Intragenic IGF2 methylation correlates with expression
To determine if IGF2 expression levels are associated with intragenic methylation of IGF2 at this region, we analyzed 35 primary serous epithelial OVCA specimens using quantitative radiolabeled bisulfite sequencing. We found highly variable methylation at the region adjacent to and within the IGF2 intron 3 consensus CTCF binding motif. Methylation of two CpGs, including one within the core binding motif, was higher in 18 OVCAs with elevated IGF2 expression versus 10 with low expression (average 68.2% versus 38.5%; p < 0.0001) (Figure 2A). We also examined the relationship between expression and methylation in a panel of tissues from a 108 day human female conceptus, and found that most tissues with higher methylation also had higher IGF2 expression (gut, liver, umbilical cord, brain, pancreas and heart versus thymus, decidua, placenta, spleen, muscle, and kidney; p = 0.03 for t test between these groups; data presented in Figure 2B is by individual tissue for clarity). These results support that the methylation status of these intronic CpG dinucleotides is positively associated with IGF2 expression and may therefore be involved in regulating levels of IGF2.
Germline methylation
The CpG dinucleotides within the CTCF binding motifs of the IGF2/H19 ICR are methylated on the paternal chromosome and this methylation profile is established during gametogenesis. Because the ICR and intron 3 CpGs are located greater than 100 kb apart (Figure 1), we analyzed the IGF2 intron 3 CpG sites in 16 independent human spermatozoa specimens to determine if these CpGs are also methylated in sperm. These and subsequent analyses were performed by bisulfite pyrosequencing after validating the linear performance of the assay using defined mixtures of fully methylated and unmethylated DNAs (input versus measured methylation R2 = 0.99; Figure 3). We found that the intron 3 CpG sites exhibited high levels of methylation in sperm from all 16 individuals (Figure 4A; results from replicate measures shown). However, comparison of the two intron 3 CpGs revealed significant differences in methylation levels despite being located just 13 bp apart (CpG 1: mean 93.2%, SD = 1.7%; CpG 2: 79.7%, SD = 1.4%; paired t test p < 0.0001). Human fetal liver tissue run in parallel was 58.9 and 44.0% methylated at these CpG sites, respectively.

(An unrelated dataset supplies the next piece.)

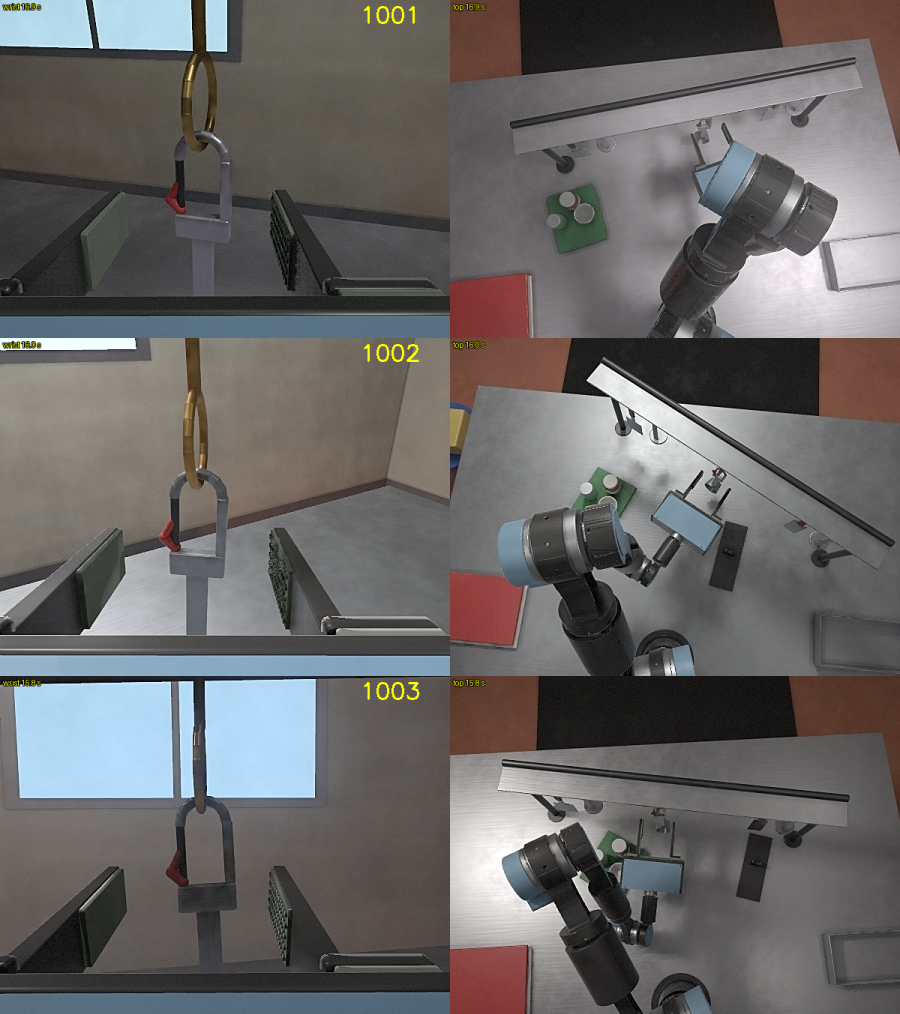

Analysis of human conceptual tissues from up to nine individuals showed intermediate levels of methylation at these same sites (Figure 4B; range 36.3–72.6%), suggesting that the methylation in somatic tissues may be parent-of-origin-dependent, although this was not formally determined in this study. We also analyzed the IGF2 DMR in the same spermatozoa specimens. The IGF2 DMR and P2–P4 promoter region have previously been reported as methylated on the maternally derived chromosome (Issa et al., 1996; Sullivan et al., 1999), although subsequent studies have found that methylation is present on the paternally derived chromosome (Murrell et al., 2008). We observed that the IGF2 DMR is highly methylated in sperm (mean, 93.6%, SD = 3.3%; N = 16; not shown), indicating that this region is also a paternal germline methylation imprint, and together indicating that the entire IGF2/H19 imprinted domain may acquire the paternal methylation marks present in somatic tissues during spermatogenesis.

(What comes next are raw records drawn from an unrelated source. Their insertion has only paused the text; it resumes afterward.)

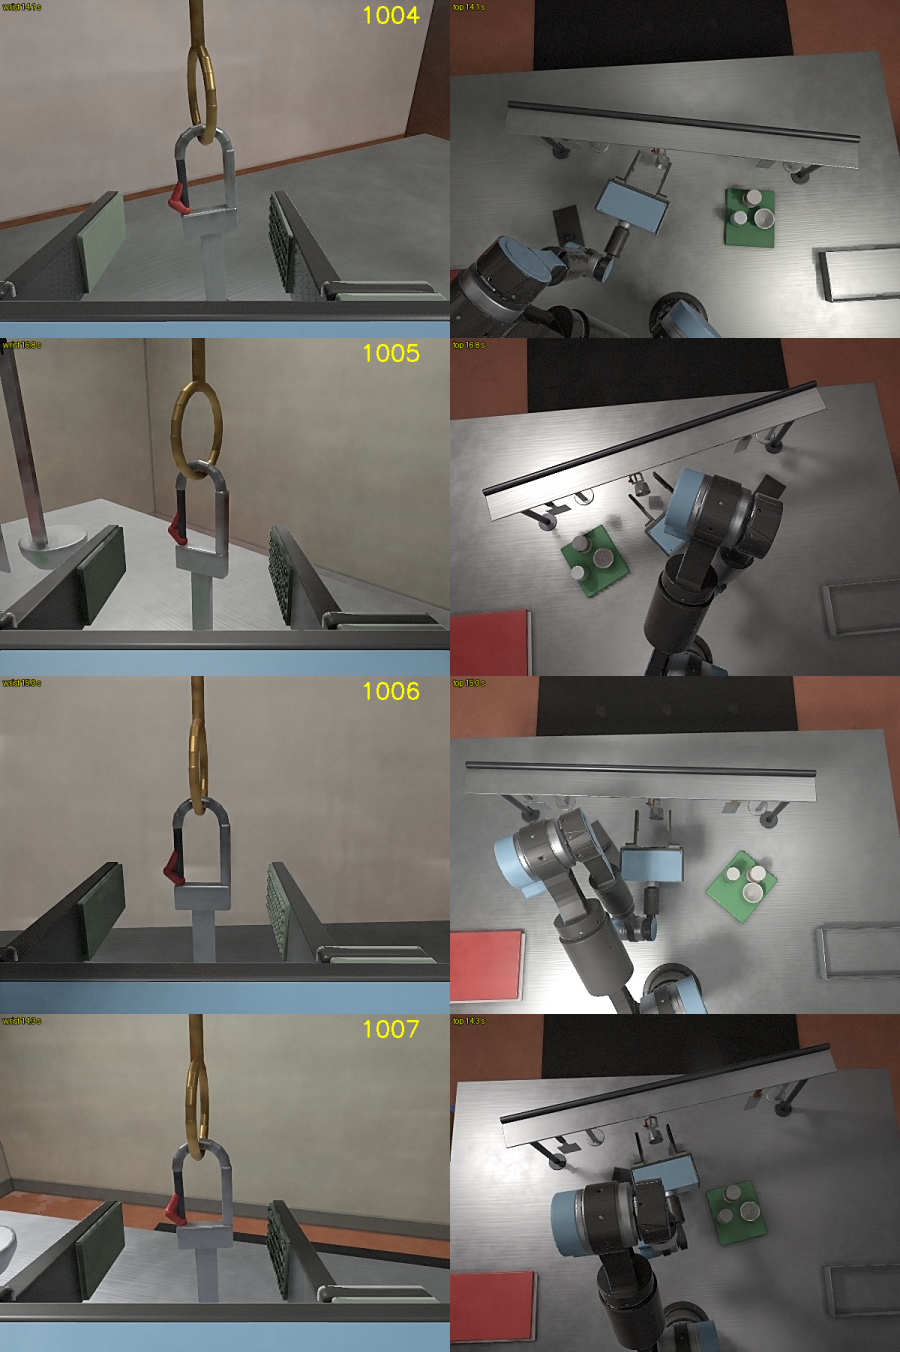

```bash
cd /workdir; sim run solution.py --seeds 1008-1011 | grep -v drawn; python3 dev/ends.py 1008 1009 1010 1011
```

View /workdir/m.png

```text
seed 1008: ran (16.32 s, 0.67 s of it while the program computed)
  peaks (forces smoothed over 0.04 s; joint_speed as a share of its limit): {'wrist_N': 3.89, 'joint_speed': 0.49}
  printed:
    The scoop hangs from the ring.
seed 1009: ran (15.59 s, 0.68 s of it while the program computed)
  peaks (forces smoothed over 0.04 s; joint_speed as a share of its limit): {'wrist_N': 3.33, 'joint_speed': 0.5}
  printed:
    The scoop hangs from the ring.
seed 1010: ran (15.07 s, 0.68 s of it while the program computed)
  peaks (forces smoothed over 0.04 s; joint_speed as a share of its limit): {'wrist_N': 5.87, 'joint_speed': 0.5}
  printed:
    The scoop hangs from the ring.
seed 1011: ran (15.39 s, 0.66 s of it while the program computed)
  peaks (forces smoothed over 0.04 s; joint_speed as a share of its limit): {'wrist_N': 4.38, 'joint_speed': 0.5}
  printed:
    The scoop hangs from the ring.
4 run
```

CTCF binding within IGF2 intron 3
We performed mechanistic analyses of the intragenic CTCF binding site in three ovarian cancer cell lines, including HEY, OVCAR2, and CAOV2. HEY cells have the lowest IGF2 transcript levels, as do many other established ovarian cancer cell lines (Matsumura et al., 2011), while the other two lines exhibit higher IGF2 expression (Figure 5A). By pyrosequencing, methylation of the intron 3 region was lowest (66%) in the HEY cells, while the other lines showed >85% methylation at these CpG dinucleotides (Figure 5B).
Chromatin immunoprecipitation was used to determine if CTCF binds to the region containing the consensus CTCF binding motif. As a positive control, the anti-CTCF antibody was used to test for binding at the MYC locus, known to have high CTCF binding activity (Pugacheva et al., 2005). ChIP results showed enrichment of CTCF binding at the MYC CTCF binding site relative to the no antibody control (Figure 5C).
We next examined CTCF binding to the putative CTCF consensus binding sequence within IGF2. Although CAOV2 and OVCAR2 were obtained from different sources, our testing showed that they are genetically identical (Korch et al., 2012). Despite this, CAOV2 has much higher endogenous CTCF mRNA transcript levels (not shown) and protein expression as measured by Western blotting than OVCAR2 (Figure 5D), providing the unique opportunity to evaluate the role of differential CTCF expression in these otherwise genetically identical cells. OVCAR2 cells did not exhibit enriched binding of CTCF to the intron 3 CTCF binding motif relative to the control, while CAOV2 and HEY showed ∼2.2 to 3.8-fold enrichment of CTCF binding (Figure 5E).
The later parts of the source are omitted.